Decode OAuth 2.0 & OpenID Connect tokens
Access tokens and ID tokens issued as JWTs decode the same way. The decoder highlights standard OAuth/OIDC claims — scope, aud, azp, nonce, email_verified — and converts the time claims (exp, iat, nbf, auth_time) into readable dates with a live expiry badge.
Decode vs. verify
Reading a token's contents (decoding) is not the same as proving it is genuine (verifying). Verification checks the cryptographic signature against the issuer's key and validates time-based and audience claims. Use the verification panel with a shared secret (HMAC), a PEM public key, or a JWKS URL — for Keycloak realms the JWKS endpoint is prefilled from the token's issuer. For the security model and common pitfalls, see our guide on JWT security best practices.
Learn more about JWTs
- Decoding JWT structure — a deep dive into each segment.
- JWT benefits and drawbacks — when to use them, and when not to.
- JWT security best practices — algorithms, expiry, revocation, and storage.
- Keycloak overview — how Phase Two and Keycloak issue and use tokens.
Frequently asked questions
Is it safe to paste my JWT here?
Yes. Decoding and verification happen entirely in your browser using client-side JavaScript. Your token, secrets, and keys are never transmitted to Phase Two or any other server, logged, or stored. You can confirm this by opening your browser's network tab while you decode.
What does a JWT contain?
A signed JWT has three base64url-encoded segments separated by dots: a header (algorithm and key metadata), a payload (the claims — data about the subject and token), and a signature (cryptographic proof the token wasn't tampered with). Decoding reveals the header and payload.
Does decoding a JWT verify it?
No. Anyone can read the contents of a JWT — the header and payload are only base64-encoded, not encrypted. Verifying a token means checking its signature against the issuer's key and validating claims like exp, nbf, iss, and aud. This tool can do both: decoding shows what's inside, and the signature verification panel proves it is authentic.
How do I decode a Keycloak access token?
Paste the access token into the decoder. It automatically recognizes Keycloak and Phase Two tokens and renders realm roles (realm_access), client/resource roles (resource_access), scopes, the authorized party (azp), and session info as readable lists — ideal for debugging role mappings and authorization issues.

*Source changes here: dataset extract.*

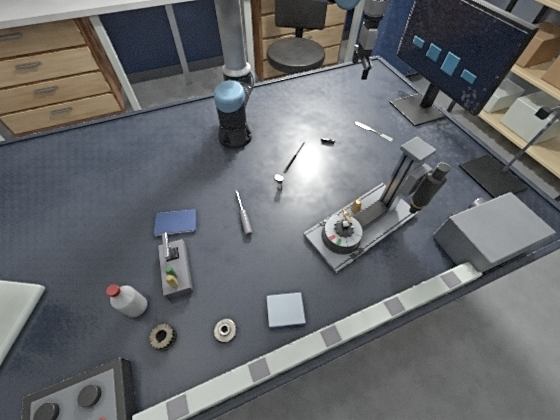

What is the difference between realm_access and resource_access?
In a Keycloak token, realm_access.roles holds realm-level roles that apply across the whole realm, while resource_access maps each client (resource) to the roles the subject holds on that specific client. The decoder separates and labels both so you can see exactly which roles a token carries and where.

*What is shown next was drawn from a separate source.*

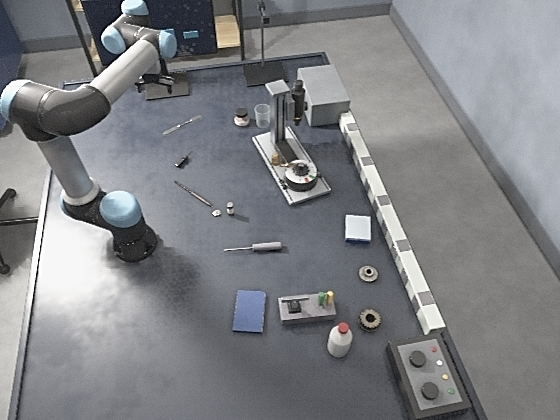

Can I decode an OAuth 2.0 access token or an OpenID Connect ID token?
Yes. OAuth 2.0 access tokens and OIDC ID tokens issued as JWTs decode the same way. The decoder highlights standard OAuth/OIDC claims such as scope, aud, azp, nonce, and email_verified, and converts time claims (exp, iat, nbf, auth_time) into human-readable dates.
How do I verify a Keycloak JWT signature?

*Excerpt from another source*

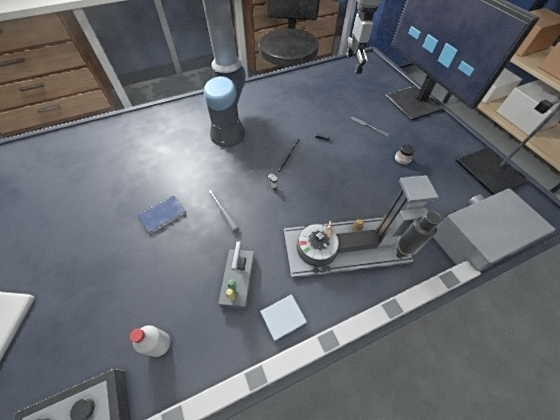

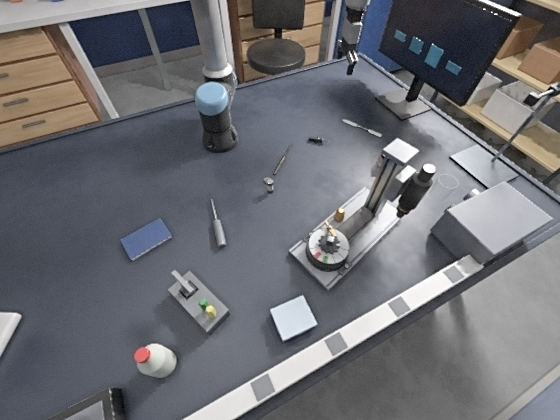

Use the signature verification panel and choose JWKS URL. For a Keycloak realm the decoder prefills the certs endpoint from the token's issuer (for example https://host/realms/your-realm/protocol/openid-connect/certs). It fetches the public keys, matches by key id (kid), and checks the signature. HMAC secrets and PEM public keys are also supported.
Why does my token show as expired?
The decoder compares the exp (and nbf) claims against your current time and shows the result. An expired badge means the token's lifetime has passed — the signature may still be valid, which is why verification and expiry are reported separately.